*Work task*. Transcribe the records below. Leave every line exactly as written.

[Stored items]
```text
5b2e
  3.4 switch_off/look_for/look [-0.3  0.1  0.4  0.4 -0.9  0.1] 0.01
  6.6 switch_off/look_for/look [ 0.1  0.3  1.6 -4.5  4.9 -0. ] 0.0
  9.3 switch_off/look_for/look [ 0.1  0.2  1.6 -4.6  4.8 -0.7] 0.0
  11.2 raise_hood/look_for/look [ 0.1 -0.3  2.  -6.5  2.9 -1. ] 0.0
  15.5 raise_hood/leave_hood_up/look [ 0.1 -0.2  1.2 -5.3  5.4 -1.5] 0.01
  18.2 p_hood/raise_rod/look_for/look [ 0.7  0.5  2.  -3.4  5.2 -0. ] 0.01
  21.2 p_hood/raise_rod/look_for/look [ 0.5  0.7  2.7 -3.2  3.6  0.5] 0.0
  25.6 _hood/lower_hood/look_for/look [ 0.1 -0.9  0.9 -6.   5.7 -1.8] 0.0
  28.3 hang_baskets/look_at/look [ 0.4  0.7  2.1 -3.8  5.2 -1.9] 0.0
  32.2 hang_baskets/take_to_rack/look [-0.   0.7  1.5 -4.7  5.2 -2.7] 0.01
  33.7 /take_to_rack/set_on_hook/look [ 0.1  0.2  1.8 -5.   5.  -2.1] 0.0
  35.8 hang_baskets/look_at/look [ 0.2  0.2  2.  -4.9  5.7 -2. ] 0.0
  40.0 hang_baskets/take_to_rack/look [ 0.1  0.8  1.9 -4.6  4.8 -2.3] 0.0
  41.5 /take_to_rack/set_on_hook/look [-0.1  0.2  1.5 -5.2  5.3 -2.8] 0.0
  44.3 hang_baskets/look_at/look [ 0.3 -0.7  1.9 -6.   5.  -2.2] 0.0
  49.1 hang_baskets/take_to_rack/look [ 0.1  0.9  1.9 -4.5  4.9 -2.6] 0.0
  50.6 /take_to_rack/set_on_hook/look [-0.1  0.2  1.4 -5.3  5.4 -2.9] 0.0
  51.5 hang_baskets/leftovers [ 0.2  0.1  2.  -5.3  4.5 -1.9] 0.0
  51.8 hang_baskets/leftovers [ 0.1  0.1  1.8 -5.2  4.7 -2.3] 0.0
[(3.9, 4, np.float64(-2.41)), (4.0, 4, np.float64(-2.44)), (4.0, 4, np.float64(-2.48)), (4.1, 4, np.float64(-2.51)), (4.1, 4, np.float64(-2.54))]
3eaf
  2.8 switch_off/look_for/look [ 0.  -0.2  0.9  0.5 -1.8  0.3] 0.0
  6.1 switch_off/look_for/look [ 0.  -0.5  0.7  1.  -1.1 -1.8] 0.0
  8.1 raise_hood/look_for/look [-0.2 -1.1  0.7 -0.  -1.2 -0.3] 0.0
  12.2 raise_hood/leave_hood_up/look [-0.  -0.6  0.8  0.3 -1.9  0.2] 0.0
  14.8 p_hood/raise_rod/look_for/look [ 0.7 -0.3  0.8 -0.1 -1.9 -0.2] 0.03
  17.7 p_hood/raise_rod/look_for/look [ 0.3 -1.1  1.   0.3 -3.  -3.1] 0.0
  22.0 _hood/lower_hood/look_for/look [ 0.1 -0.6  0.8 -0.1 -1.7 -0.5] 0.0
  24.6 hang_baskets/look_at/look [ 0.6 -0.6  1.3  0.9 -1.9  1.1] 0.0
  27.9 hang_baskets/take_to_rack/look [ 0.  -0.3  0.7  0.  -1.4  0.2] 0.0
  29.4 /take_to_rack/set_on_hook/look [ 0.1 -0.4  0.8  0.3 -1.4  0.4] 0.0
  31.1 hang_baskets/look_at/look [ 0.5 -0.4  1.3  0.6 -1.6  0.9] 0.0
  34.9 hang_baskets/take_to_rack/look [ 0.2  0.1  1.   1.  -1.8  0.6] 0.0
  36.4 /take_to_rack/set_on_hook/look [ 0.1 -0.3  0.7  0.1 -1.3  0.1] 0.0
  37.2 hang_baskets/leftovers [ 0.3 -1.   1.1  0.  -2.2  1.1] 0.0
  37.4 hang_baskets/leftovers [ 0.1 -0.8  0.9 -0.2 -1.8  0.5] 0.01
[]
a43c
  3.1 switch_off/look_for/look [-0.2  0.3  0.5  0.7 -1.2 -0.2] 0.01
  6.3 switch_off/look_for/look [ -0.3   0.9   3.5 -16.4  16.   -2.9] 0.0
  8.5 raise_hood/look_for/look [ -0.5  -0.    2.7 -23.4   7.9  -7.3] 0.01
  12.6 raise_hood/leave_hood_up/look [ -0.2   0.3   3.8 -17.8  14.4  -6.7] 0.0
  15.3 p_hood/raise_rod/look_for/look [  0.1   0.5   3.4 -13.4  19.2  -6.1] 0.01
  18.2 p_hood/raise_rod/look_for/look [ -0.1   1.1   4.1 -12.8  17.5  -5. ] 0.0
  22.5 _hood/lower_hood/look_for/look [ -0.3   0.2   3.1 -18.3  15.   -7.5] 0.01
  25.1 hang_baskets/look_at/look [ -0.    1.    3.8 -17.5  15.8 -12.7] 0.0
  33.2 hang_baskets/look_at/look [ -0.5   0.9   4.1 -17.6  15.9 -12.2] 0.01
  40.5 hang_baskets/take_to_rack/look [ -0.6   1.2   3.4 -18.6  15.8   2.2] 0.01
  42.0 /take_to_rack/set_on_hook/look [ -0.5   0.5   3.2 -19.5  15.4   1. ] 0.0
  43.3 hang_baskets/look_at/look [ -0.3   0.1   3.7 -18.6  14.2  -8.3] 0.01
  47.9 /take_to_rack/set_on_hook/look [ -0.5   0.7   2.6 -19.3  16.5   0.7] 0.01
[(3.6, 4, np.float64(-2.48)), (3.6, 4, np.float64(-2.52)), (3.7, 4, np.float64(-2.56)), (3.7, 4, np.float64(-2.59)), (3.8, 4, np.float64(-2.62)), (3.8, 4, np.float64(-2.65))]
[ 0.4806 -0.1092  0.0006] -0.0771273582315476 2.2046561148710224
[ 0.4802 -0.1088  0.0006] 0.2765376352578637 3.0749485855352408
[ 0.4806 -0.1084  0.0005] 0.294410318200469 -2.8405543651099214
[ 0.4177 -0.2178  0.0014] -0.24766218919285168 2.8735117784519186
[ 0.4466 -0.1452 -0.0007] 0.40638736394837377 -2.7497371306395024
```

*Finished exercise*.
```text
5b2e
  3.4 switch_off/look_for/look [-0.3  0.1  0.4  0.4 -0.9  0.1] 0.01
  6.6 switch_off/look_for/look [ 0.1  0.3  1.6 -4.5  4.9 -0. ] 0.0
  9.3 switch_off/look_for/look [ 0.1  0.2  1.6 -4.6  4.8 -0.7] 0.0
  11.2 raise_hood/look_for/look [ 0.1 -0.3  2.  -6.5  2.9 -1. ] 0.0
  15.5 raise_hood/leave_hood_up/look [ 0.1 -0.2  1.2 -5.3  5.4 -1.5] 0.01
  18.2 p_hood/raise_rod/look_for/look [ 0.7  0.5  2.  -3.4  5.2 -0. ] 0.01
  21.2 p_hood/raise_rod/look_for/look [ 0.5  0.7  2.7 -3.2  3.6  0.5] 0.0
  25.6 _hood/lower_hood/look_for/look [ 0.1 -0.9  0.9 -6.   5.7 -1.8] 0.0
  28.3 hang_baskets/look_at/look [ 0.4  0.7  2.1 -3.8  5.2 -1.9] 0.0
  32.2 hang_baskets/take_to_rack/look [-0.   0.7  1.5 -4.7  5.2 -2.7] 0.01
  33.7 /take_to_rack/set_on_hook/look [ 0.1  0.2  1.8 -5.   5.  -2.1] 0.0
  35.8 hang_baskets/look_at/look [ 0.2  0.2  2.  -4.9  5.7 -2. ] 0.0
  40.0 hang_baskets/take_to_rack/look [ 0.1  0.8  1.9 -4.6  4.8 -2.3] 0.0
  41.5 /take_to_rack/set_on_hook/look [-0.1  0.2  1.5 -5.2  5.3 -2.8] 0.0
  44.3 hang_baskets/look_at/look [ 0.3 -0.7  1.9 -6.   5.  -2.2] 0.0
  49.1 hang_baskets/take_to_rack/look [ 0.1  0.9  1.9 -4.5  4.9 -2.6] 0.0
  50.6 /take_to_rack/set_on_hook/look [-0.1  0.2  1.4 -5.3  5.4 -2.9] 0.0
  51.5 hang_baskets/leftovers [ 0.2  0.1  2.  -5.3  4.5 -1.9] 0.0
  51.8 hang_baskets/leftovers [ 0.1  0.1  1.8 -5.2  4.7 -2.3] 0.0
[(3.9, 4, np.float64(-2.41)), (4.0, 4, np.float64(-2.44)), (4.0, 4, np.float64(-2.48)), (4.1, 4, np.float64(-2.51)), (4.1, 4, np.float64(-2.54))]
3eaf
  2.8 switch_off/look_for/look [ 0.  -0.2  0.9  0.5 -1.8  0.3] 0.0
  6.1 switch_off/look_for/look [ 0.  -0.5  0.7  1.  -1.1 -1.8] 0.0
  8.1 raise_hood/look_for/look [-0.2 -1.1  0.7 -0.  -1.2 -0.3] 0.0
  12.2 raise_hood/leave_hood_up/look [-0.  -0.6  0.8  0.3 -1.9  0.2] 0.0
  14.8 p_hood/raise_rod/look_for/look [ 0.7 -0.3  0.8 -0.1 -1.9 -0.2] 0.03
  17.7 p_hood/raise_rod/look_for/look [ 0.3 -1.1  1.   0.3 -3.  -3.1] 0.0
  22.0 _hood/lower_hood/look_for/look [ 0.1 -0.6  0.8 -0.1 -1.7 -0.5] 0.0
  24.6 hang_baskets/look_at/look [ 0.6 -0.6  1.3  0.9 -1.9  1.1] 0.0
  27.9 hang_baskets/take_to_rack/look [ 0.  -0.3  0.7  0.  -1.4  0.2] 0.0
  29.4 /take_to_rack/set_on_hook/look [ 0.1 -0.4  0.8  0.3 -1.4  0.4] 0.0
  31.1 hang_baskets/look_at/look [ 0.5 -0.4  1.3  0.6 -1.6  0.9] 0.0
  34.9 hang_baskets/take_to_rack/look [ 0.2  0.1  1.   1.  -1.8  0.6] 0.0
  36.4 /take_to_rack/set_on_hook/look [ 0.1 -0.3  0.7  0.1 -1.3  0.1] 0.0
  37.2 hang_baskets/leftovers [ 0.3 -1.   1.1  0.  -2.2  1.1] 0.0
  37.4 hang_baskets/leftovers [ 0.1 -0.8  0.9 -0.2 -1.8  0.5] 0.01
[]
a43c
  3.1 switch_off/look_for/look [-0.2  0.3  0.5  0.7 -1.2 -0.2] 0.01
  6.3 switch_off/look_for/look [ -0.3   0.9   3.5 -16.4  16.   -2.9] 0.0
  8.5 raise_hood/look_for/look [ -0.5  -0.    2.7 -23.4   7.9  -7.3] 0.01
  12.6 raise_hood/leave_hood_up/look [ -0.2   0.3   3.8 -17.8  14.4  -6.7] 0.0
  15.3 p_hood/raise_rod/look_for/look [  0.1   0.5   3.4 -13.4  19.2  -6.1] 0.01
  18.2 p_hood/raise_rod/look_for/look [ -0.1   1.1   4.1 -12.8  17.5  -5. ] 0.0
  22.5 _hood/lower_hood/look_for/look [ -0.3   0.2   3.1 -18.3  15.   -7.5] 0.01
  25.1 hang_baskets/look_at/look [ -0.    1.    3.8 -17.5  15.8 -12.7] 0.0
  33.2 hang_baskets/look_at/look [ -0.5   0.9   4.1 -17.6  15.9 -12.2] 0.01
  40.5 hang_baskets/take_to_rack/look [ -0.6   1.2   3.4 -18.6  15.8   2.2] 0.01
  42.0 /take_to_rack/set_on_hook/look [ -0.5   0.5   3.2 -19.5  15.4   1. ] 0.0
  43.3 hang_baskets/look_at/look [ -0.3   0.1   3.7 -18.6  14.2  -8.3] 0.01
  47.9 /take_to_rack/set_on_hook/look [ -0.5   0.7   2.6 -19.3  16.5   0.7] 0.01
[(3.6, 4, np.float64(-2.48)), (3.6, 4, np.float64(-2.52)), (3.7, 4, np.float64(-2.56)), (3.7, 4, np.float64(-2.59)), (3.8, 4, np.float64(-2.62)), (3.8, 4, np.float64(-2.65))]
[ 0.4806 -0.1092  0.0006] -0.0771273582315476 2.2046561148710224
[ 0.4802 -0.1088  0.0006] 0.2765376352578637 3.0749485855352408
[ 0.4806 -0.1084  0.0005] 0.294410318200469 -2.8405543651099214
[ 0.4177 -0.2178  0.0014] -0.24766218919285168 2.8735117784519186
[ 0.4466 -0.1452 -0.0007] 0.40638736394837377 -2.7497371306395024
```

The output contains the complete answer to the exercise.